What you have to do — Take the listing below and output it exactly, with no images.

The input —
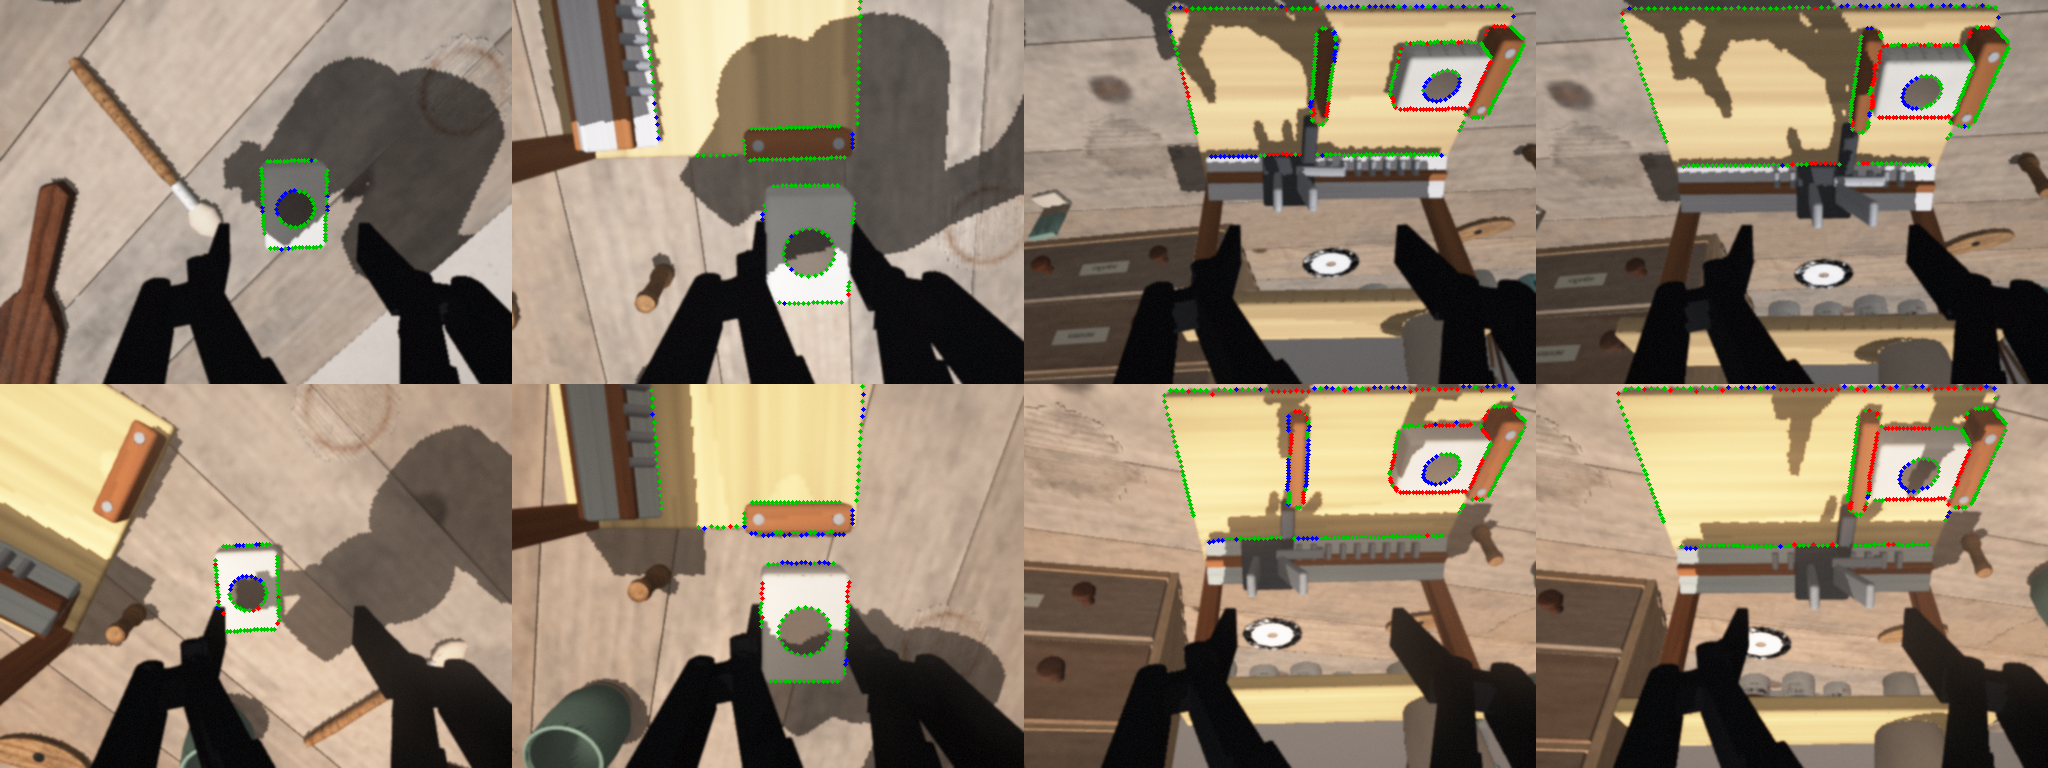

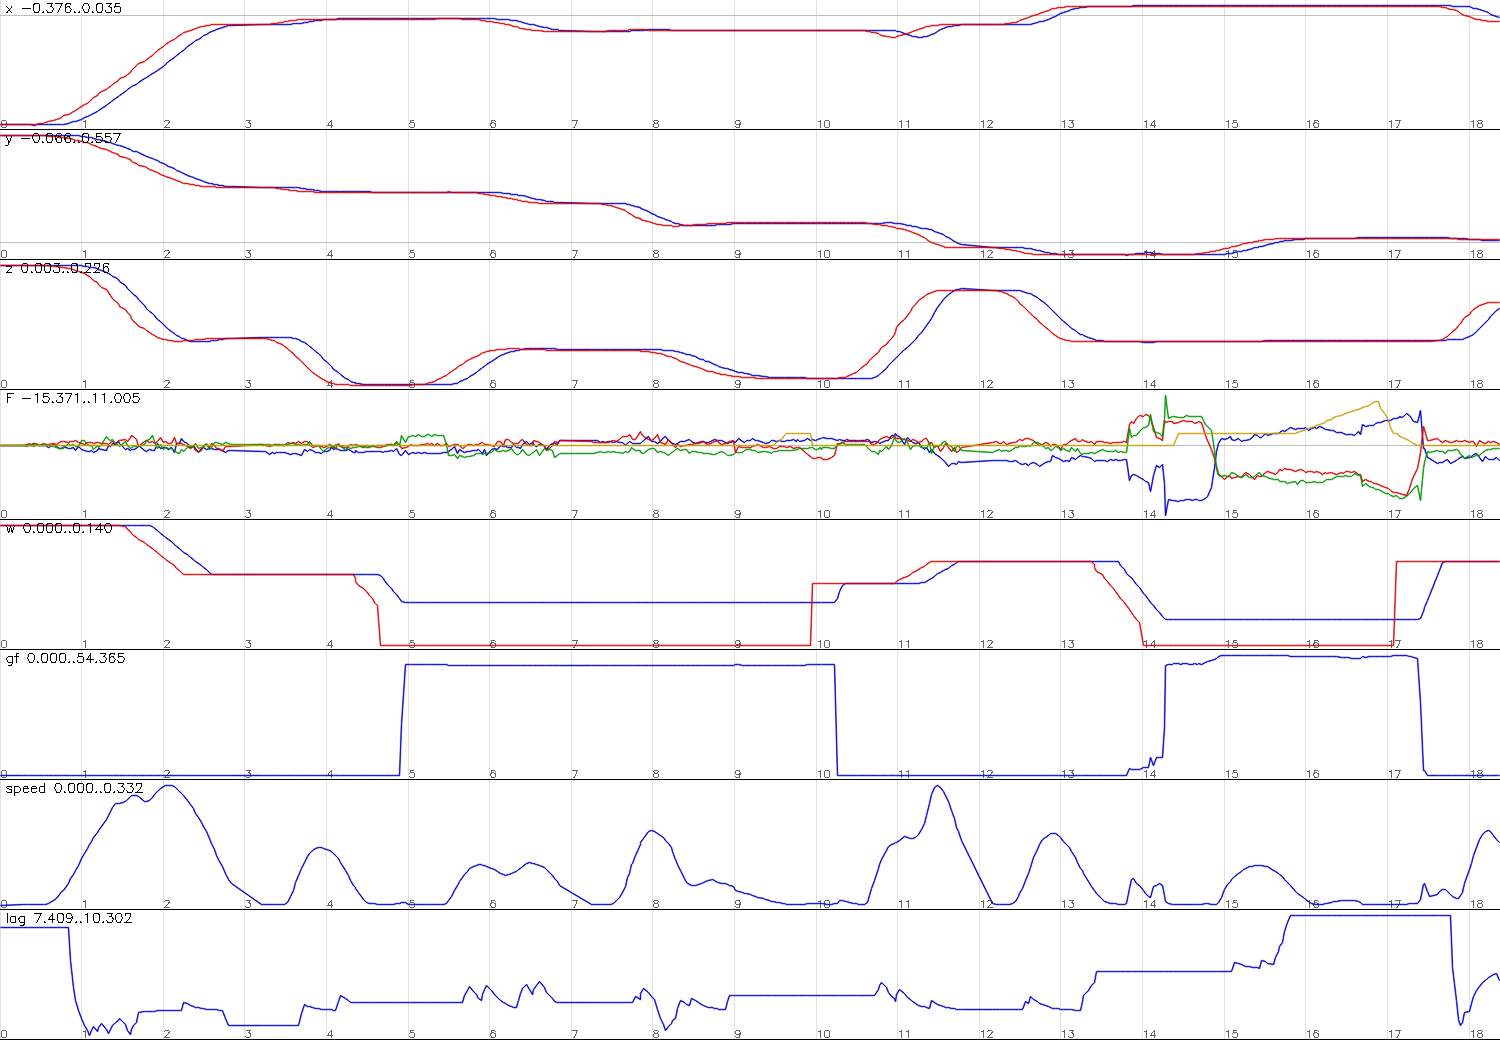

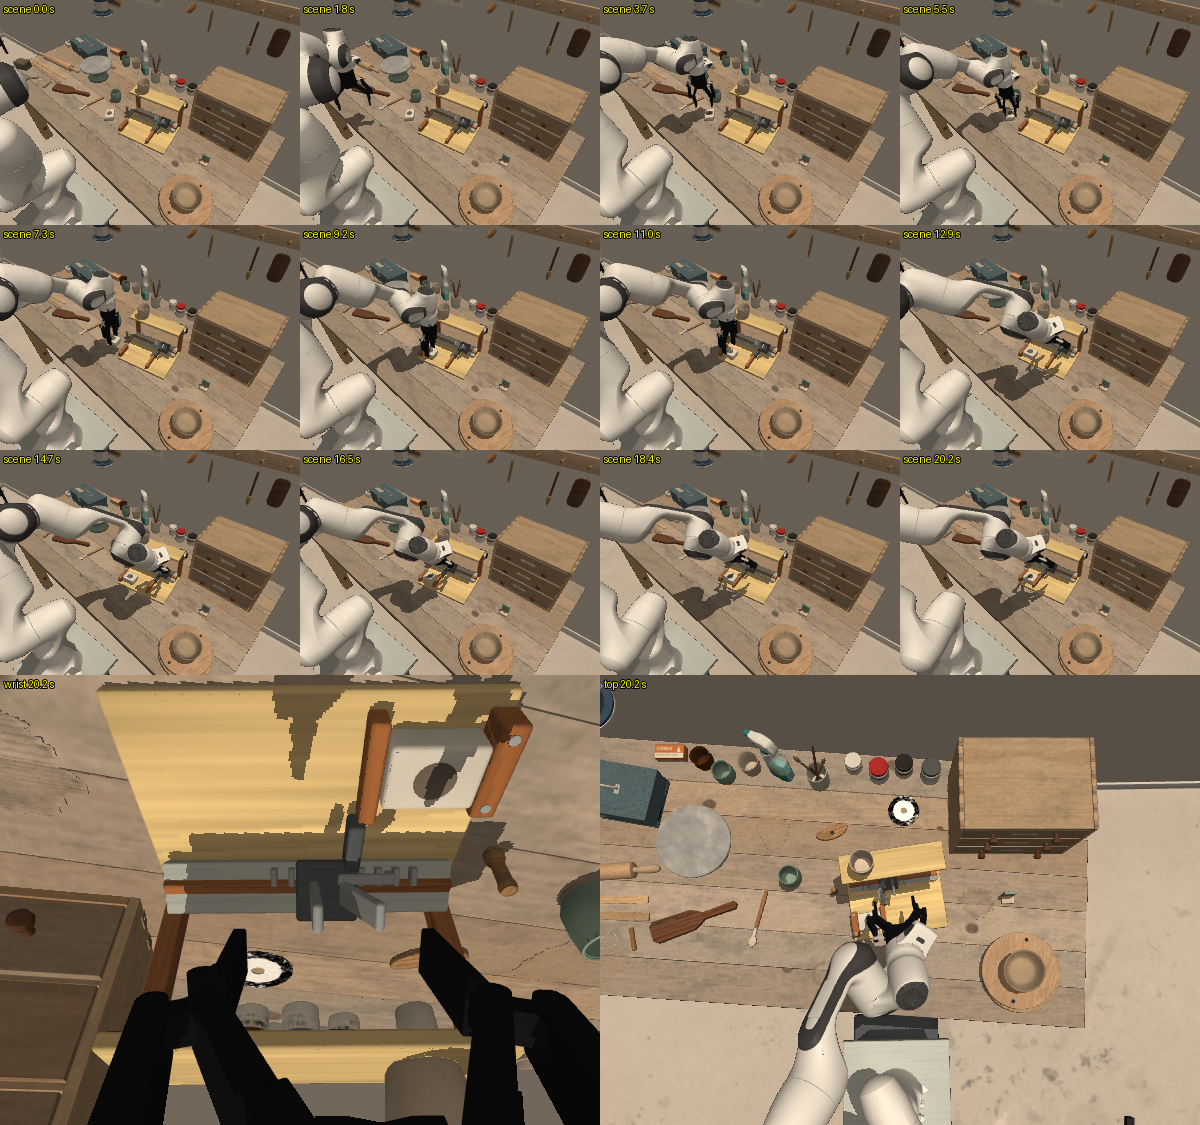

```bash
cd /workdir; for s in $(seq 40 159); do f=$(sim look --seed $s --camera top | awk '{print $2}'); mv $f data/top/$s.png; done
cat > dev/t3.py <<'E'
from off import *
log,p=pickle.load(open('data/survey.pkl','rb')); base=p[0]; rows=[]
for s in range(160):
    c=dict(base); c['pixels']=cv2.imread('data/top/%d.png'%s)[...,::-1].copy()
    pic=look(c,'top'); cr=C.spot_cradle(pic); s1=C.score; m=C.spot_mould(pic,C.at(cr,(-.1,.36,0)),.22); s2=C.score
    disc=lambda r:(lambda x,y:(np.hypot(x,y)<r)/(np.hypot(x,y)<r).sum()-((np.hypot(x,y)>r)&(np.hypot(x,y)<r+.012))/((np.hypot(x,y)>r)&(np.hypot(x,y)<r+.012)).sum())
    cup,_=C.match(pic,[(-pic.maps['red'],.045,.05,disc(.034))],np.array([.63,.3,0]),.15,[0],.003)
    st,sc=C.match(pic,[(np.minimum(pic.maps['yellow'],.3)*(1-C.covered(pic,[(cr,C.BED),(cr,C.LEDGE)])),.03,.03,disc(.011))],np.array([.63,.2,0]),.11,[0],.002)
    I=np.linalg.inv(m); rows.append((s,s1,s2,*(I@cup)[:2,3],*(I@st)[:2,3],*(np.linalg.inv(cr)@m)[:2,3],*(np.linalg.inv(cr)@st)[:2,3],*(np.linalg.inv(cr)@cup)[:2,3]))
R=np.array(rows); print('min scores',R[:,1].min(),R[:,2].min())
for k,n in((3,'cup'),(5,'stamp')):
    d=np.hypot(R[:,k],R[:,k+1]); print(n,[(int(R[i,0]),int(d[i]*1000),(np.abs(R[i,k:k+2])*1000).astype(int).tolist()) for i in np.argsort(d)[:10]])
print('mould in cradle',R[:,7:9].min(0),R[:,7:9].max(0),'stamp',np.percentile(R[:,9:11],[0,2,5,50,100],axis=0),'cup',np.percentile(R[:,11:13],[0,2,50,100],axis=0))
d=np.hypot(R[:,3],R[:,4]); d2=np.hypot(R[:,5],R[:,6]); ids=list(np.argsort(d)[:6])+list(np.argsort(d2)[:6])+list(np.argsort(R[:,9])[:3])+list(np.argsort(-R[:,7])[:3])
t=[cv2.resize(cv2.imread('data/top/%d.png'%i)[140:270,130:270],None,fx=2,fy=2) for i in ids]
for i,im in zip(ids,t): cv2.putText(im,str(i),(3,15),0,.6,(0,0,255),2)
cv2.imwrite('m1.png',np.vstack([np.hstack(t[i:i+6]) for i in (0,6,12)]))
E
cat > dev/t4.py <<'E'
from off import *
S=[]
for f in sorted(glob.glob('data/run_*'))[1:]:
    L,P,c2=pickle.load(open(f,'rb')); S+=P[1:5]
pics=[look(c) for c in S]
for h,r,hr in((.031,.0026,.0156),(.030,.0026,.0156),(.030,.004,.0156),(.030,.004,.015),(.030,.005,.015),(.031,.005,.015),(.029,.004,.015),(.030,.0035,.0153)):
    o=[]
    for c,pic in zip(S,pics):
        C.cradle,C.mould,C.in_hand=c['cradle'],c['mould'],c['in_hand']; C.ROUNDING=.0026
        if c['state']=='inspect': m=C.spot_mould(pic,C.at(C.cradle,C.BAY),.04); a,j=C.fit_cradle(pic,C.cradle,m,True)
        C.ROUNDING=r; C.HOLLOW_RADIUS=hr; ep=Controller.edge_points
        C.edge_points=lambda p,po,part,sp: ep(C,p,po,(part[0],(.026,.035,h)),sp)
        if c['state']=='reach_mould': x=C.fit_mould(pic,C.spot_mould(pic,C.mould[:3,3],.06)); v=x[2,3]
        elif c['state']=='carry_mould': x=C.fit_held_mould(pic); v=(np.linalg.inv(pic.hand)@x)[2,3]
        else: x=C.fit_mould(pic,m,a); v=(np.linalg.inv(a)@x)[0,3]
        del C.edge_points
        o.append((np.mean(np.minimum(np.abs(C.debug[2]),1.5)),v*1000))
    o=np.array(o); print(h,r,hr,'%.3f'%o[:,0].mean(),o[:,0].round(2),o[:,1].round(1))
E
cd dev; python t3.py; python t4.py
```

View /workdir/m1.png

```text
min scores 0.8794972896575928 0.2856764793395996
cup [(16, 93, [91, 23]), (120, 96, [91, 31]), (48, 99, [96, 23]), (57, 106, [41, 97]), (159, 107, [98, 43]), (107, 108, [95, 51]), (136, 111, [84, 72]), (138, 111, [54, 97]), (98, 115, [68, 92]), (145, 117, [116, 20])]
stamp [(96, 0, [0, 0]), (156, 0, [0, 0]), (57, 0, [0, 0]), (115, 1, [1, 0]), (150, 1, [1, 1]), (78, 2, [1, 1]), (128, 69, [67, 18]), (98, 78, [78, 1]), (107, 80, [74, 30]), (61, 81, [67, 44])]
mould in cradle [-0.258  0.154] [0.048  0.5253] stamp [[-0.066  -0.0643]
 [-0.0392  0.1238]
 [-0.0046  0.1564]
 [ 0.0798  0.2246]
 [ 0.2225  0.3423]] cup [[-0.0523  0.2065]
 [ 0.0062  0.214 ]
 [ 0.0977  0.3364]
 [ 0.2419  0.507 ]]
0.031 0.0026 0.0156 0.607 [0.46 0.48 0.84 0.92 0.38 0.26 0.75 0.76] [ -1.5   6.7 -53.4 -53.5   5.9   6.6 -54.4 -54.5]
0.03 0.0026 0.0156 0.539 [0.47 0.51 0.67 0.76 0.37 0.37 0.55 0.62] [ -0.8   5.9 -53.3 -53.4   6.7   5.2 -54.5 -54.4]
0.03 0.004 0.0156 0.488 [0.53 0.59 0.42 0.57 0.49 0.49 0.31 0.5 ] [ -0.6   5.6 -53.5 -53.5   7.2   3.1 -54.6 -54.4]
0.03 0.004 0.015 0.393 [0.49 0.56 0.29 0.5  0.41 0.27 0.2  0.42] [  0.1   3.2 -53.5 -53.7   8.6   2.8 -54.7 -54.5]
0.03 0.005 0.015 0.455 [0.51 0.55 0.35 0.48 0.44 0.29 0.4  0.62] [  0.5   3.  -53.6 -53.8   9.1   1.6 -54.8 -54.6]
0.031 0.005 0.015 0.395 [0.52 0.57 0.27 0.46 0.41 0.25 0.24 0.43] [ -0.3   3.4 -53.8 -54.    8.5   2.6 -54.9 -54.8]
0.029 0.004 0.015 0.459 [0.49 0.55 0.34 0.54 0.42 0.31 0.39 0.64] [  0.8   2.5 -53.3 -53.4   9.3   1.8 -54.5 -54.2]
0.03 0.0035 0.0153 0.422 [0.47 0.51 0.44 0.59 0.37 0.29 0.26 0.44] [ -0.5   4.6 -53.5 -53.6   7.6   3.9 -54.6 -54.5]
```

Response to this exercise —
```bash
cd /workdir; for s in $(seq 40 159); do f=$(sim look --seed $s --camera top | awk '{print $2}'); mv $f data/top/$s.png; done
cat > dev/t3.py <<'E'
from off import *
log,p=pickle.load(open('data/survey.pkl','rb')); base=p[0]; rows=[]
for s in range(160):
    c=dict(base); c['pixels']=cv2.imread('data/top/%d.png'%s)[...,::-1].copy()
    pic=look(c,'top'); cr=C.spot_cradle(pic); s1=C.score; m=C.spot_mould(pic,C.at(cr,(-.1,.36,0)),.22); s2=C.score
    disc=lambda r:(lambda x,y:(np.hypot(x,y)<r)/(np.hypot(x,y)<r).sum()-((np.hypot(x,y)>r)&(np.hypot(x,y)<r+.012))/((np.hypot(x,y)>r)&(np.hypot(x,y)<r+.012)).sum())
    cup,_=C.match(pic,[(-pic.maps['red'],.045,.05,disc(.034))],np.array([.63,.3,0]),.15,[0],.003)
    st,sc=C.match(pic,[(np.minimum(pic.maps['yellow'],.3)*(1-C.covered(pic,[(cr,C.BED),(cr,C.LEDGE)])),.03,.03,disc(.011))],np.array([.63,.2,0]),.11,[0],.002)
    I=np.linalg.inv(m); rows.append((s,s1,s2,*(I@cup)[:2,3],*(I@st)[:2,3],*(np.linalg.inv(cr)@m)[:2,3],*(np.linalg.inv(cr)@st)[:2,3],*(np.linalg.inv(cr)@cup)[:2,3]))
R=np.array(rows); print('min scores',R[:,1].min(),R[:,2].min())
for k,n in((3,'cup'),(5,'stamp')):
    d=np.hypot(R[:,k],R[:,k+1]); print(n,[(int(R[i,0]),int(d[i]*1000),(np.abs(R[i,k:k+2])*1000).astype(int).tolist()) for i in np.argsort(d)[:10]])
print('mould in cradle',R[:,7:9].min(0),R[:,7:9].max(0),'stamp',np.percentile(R[:,9:11],[0,2,5,50,100],axis=0),'cup',np.percentile(R[:,11:13],[0,2,50,100],axis=0))
d=np.hypot(R[:,3],R[:,4]); d2=np.hypot(R[:,5],R[:,6]); ids=list(np.argsort(d)[:6])+list(np.argsort(d2)[:6])+list(np.argsort(R[:,9])[:3])+list(np.argsort(-R[:,7])[:3])
t=[cv2.resize(cv2.imread('data/top/%d.png'%i)[140:270,130:270],None,fx=2,fy=2) for i in ids]
for i,im in zip(ids,t): cv2.putText(im,str(i),(3,15),0,.6,(0,0,255),2)
cv2.imwrite('m1.png',np.vstack([np.hstack(t[i:i+6]) for i in (0,6,12)]))
E
cat > dev/t4.py <<'E'
from off import *
S=[]
for f in sorted(glob.glob('data/run_*'))[1:]:
    L,P,c2=pickle.load(open(f,'rb')); S+=P[1:5]
pics=[look(c) for c in S]
for h,r,hr in((.031,.0026,.0156),(.030,.0026,.0156),(.030,.004,.0156),(.030,.004,.015),(.030,.005,.015),(.031,.005,.015),(.029,.004,.015),(.030,.0035,.0153)):
    o=[]
    for c,pic in zip(S,pics):
        C.cradle,C.mould,C.in_hand=c['cradle'],c['mould'],c['in_hand']; C.ROUNDING=.0026
        if c['state']=='inspect': m=C.spot_mould(pic,C.at(C.cradle,C.BAY),.04); a,j=C.fit_cradle(pic,C.cradle,m,True)
        C.ROUNDING=r; C.HOLLOW_RADIUS=hr; ep=Controller.edge_points
        C.edge_points=lambda p,po,part,sp: ep(C,p,po,(part[0],(.026,.035,h)),sp)
        if c['state']=='reach_mould': x=C.fit_mould(pic,C.spot_mould(pic,C.mould[:3,3],.06)); v=x[2,3]
        elif c['state']=='carry_mould': x=C.fit_held_mould(pic); v=(np.linalg.inv(pic.hand)@x)[2,3]
        else: x=C.fit_mould(pic,m,a); v=(np.linalg.inv(a)@x)[0,3]
        del C.edge_points
        o.append((np.mean(np.minimum(np.abs(C.debug[2]),1.5)),v*1000))
    o=np.array(o); print(h,r,hr,'%.3f'%o[:,0].mean(),o[:,0].round(2),o[:,1].round(1))
E
cd dev; python t3.py; python t4.py
```

View /workdir/m1.png

```text
min scores 0.8794972896575928 0.2856764793395996
cup [(16, 93, [91, 23]), (120, 96, [91, 31]), (48, 99, [96, 23]), (57, 106, [41, 97]), (159, 107, [98, 43]), (107, 108, [95, 51]), (136, 111, [84, 72]), (138, 111, [54, 97]), (98, 115, [68, 92]), (145, 117, [116, 20])]
stamp [(96, 0, [0, 0]), (156, 0, [0, 0]), (57, 0, [0, 0]), (115, 1, [1, 0]), (150, 1, [1, 1]), (78, 2, [1, 1]), (128, 69, [67, 18]), (98, 78, [78, 1]), (107, 80, [74, 30]), (61, 81, [67, 44])]
mould in cradle [-0.258  0.154] [0.048  0.5253] stamp [[-0.066  -0.0643]
 [-0.0392  0.1238]
 [-0.0046  0.1564]
 [ 0.0798  0.2246]
 [ 0.2225  0.3423]] cup [[-0.0523  0.2065]
 [ 0.0062  0.214 ]
 [ 0.0977  0.3364]
 [ 0.2419  0.507 ]]
0.031 0.0026 0.0156 0.607 [0.46 0.48 0.84 0.92 0.38 0.26 0.75 0.76] [ -1.5   6.7 -53.4 -53.5   5.9   6.6 -54.4 -54.5]
0.03 0.0026 0.0156 0.539 [0.47 0.51 0.67 0.76 0.37 0.37 0.55 0.62] [ -0.8   5.9 -53.3 -53.4   6.7   5.2 -54.5 -54.4]
0.03 0.004 0.0156 0.488 [0.53 0.59 0.42 0.57 0.49 0.49 0.31 0.5 ] [ -0.6   5.6 -53.5 -53.5   7.2   3.1 -54.6 -54.4]
0.03 0.004 0.015 0.393 [0.49 0.56 0.29 0.5  0.41 0.27 0.2  0.42] [  0.1   3.2 -53.5 -53.7   8.6   2.8 -54.7 -54.5]
0.03 0.005 0.015 0.455 [0.51 0.55 0.35 0.48 0.44 0.29 0.4  0.62] [  0.5   3.  -53.6 -53.8   9.1   1.6 -54.8 -54.6]
0.031 0.005 0.015 0.395 [0.52 0.57 0.27 0.46 0.41 0.25 0.24 0.43] [ -0.3   3.4 -53.8 -54.    8.5   2.6 -54.9 -54.8]
0.029 0.004 0.015 0.459 [0.49 0.55 0.34 0.54 0.42 0.31 0.39 0.64] [  0.8   2.5 -53.3 -53.4   9.3   1.8 -54.5 -54.2]
0.03 0.0035 0.0153 0.422 [0.47 0.51 0.44 0.59 0.37 0.29 0.26 0.44] [ -0.5   4.6 -53.5 -53.6   7.6   3.9 -54.6 -54.5]
```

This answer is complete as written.